Caroline and Thibaut are not investors who bought a vineyard; they are workers who built one. They arrived at wine through soil — through the daily labour of ploughing with horses, rebuilding walls, and harvesting by hand. Their identity is rooted in the peasant tradition of the Mâconnais: small scale, self-financing, organic from the start, and absolutely independent. The peasant vigneron does not chase grand cru prestige; she chases sincerity. Every bottle is bottled by hand. Every vine is ploughed by horse. Every wine is the product of physical labour rather than capital.

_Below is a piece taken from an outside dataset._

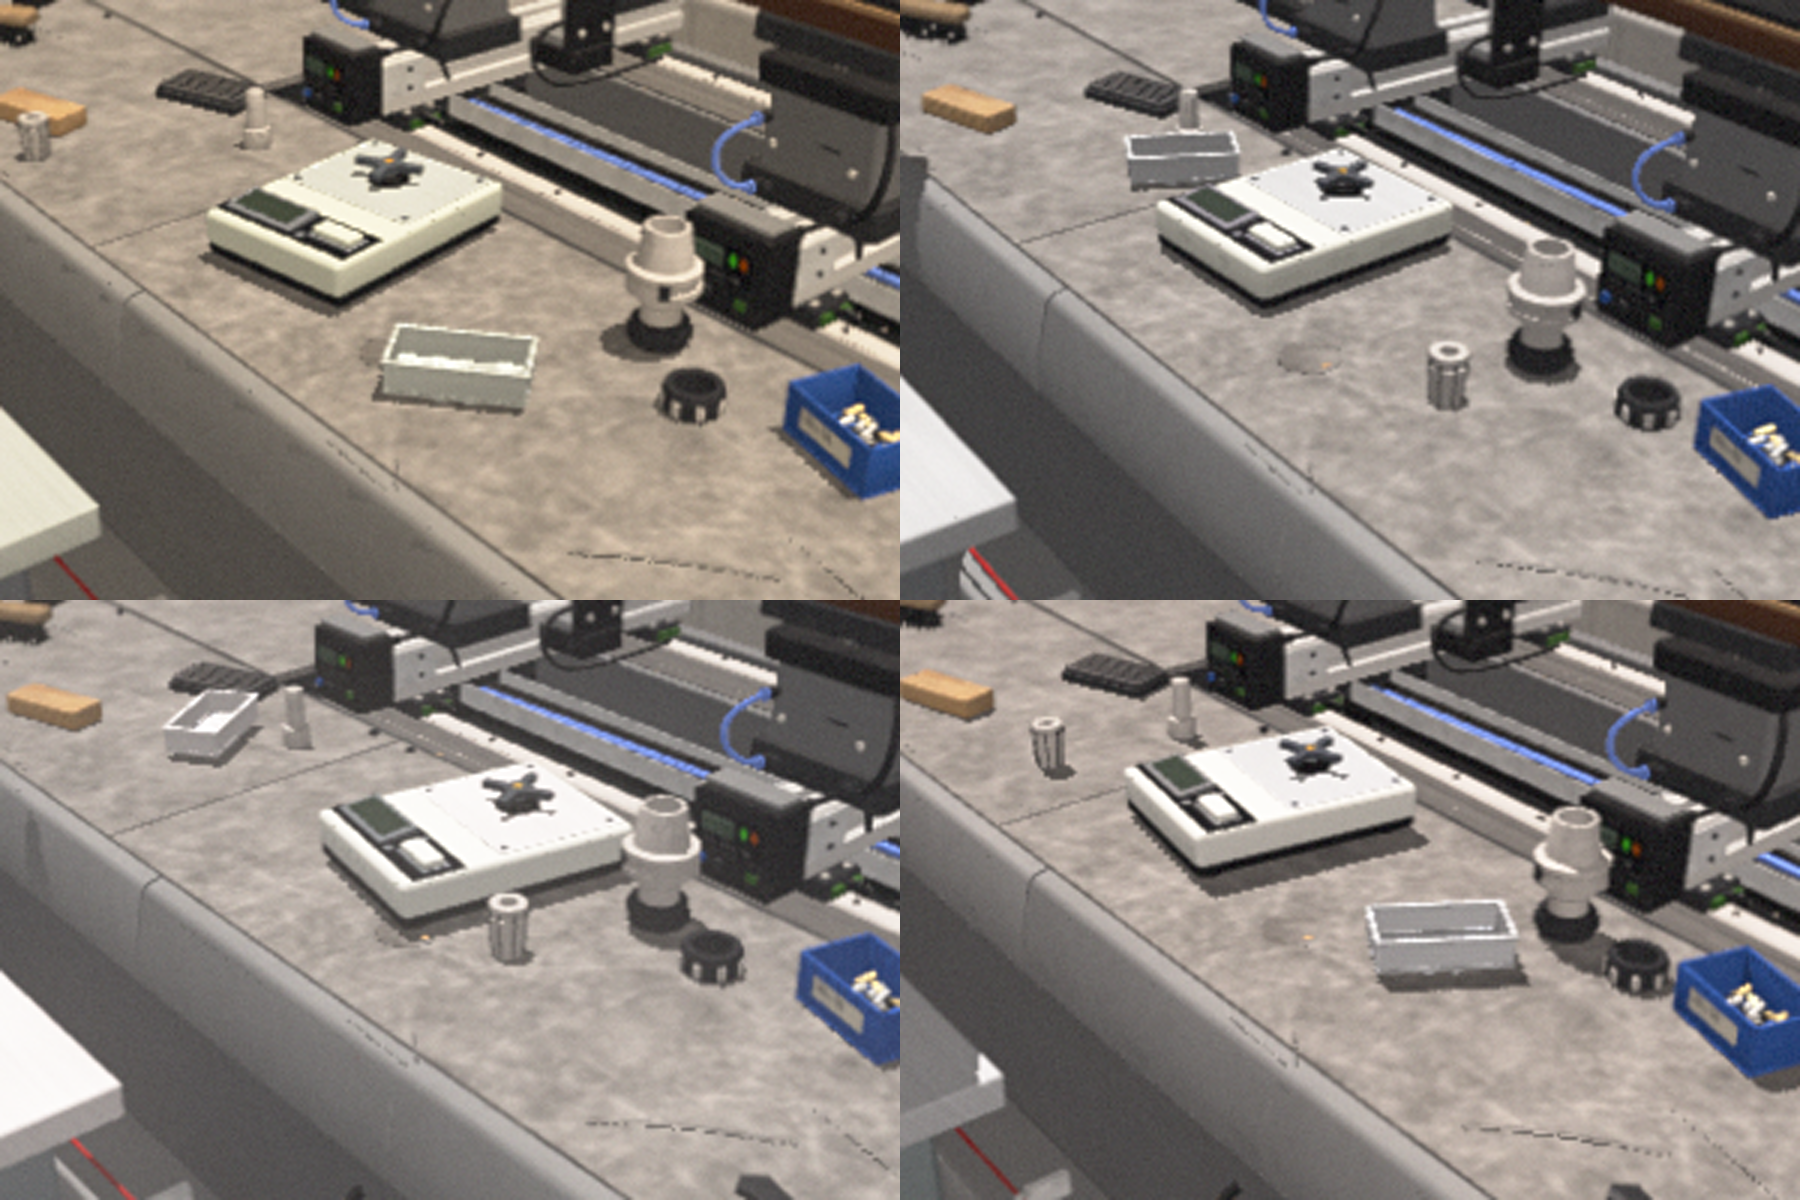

Saint-Gengoux-de-Scissé is a cooperative village — always has been. The Cave de Lugny dominates so completely that the Parisets refuse to use the Mâcon-Lugny appellation, bottling as Mâcon-Villages to avoid the association. Being the only independent vigneron in a village of 600 means isolation, visibility, and constant questioning. The Parisets have accepted this as the price of sincerity. The cooperative defiance is not merely commercial; it is political — a proof that another method of production is possible even in the most unlikely places. As they say: "We are the only independent vignerons in our village. We had to prove that one could succeed by working differently."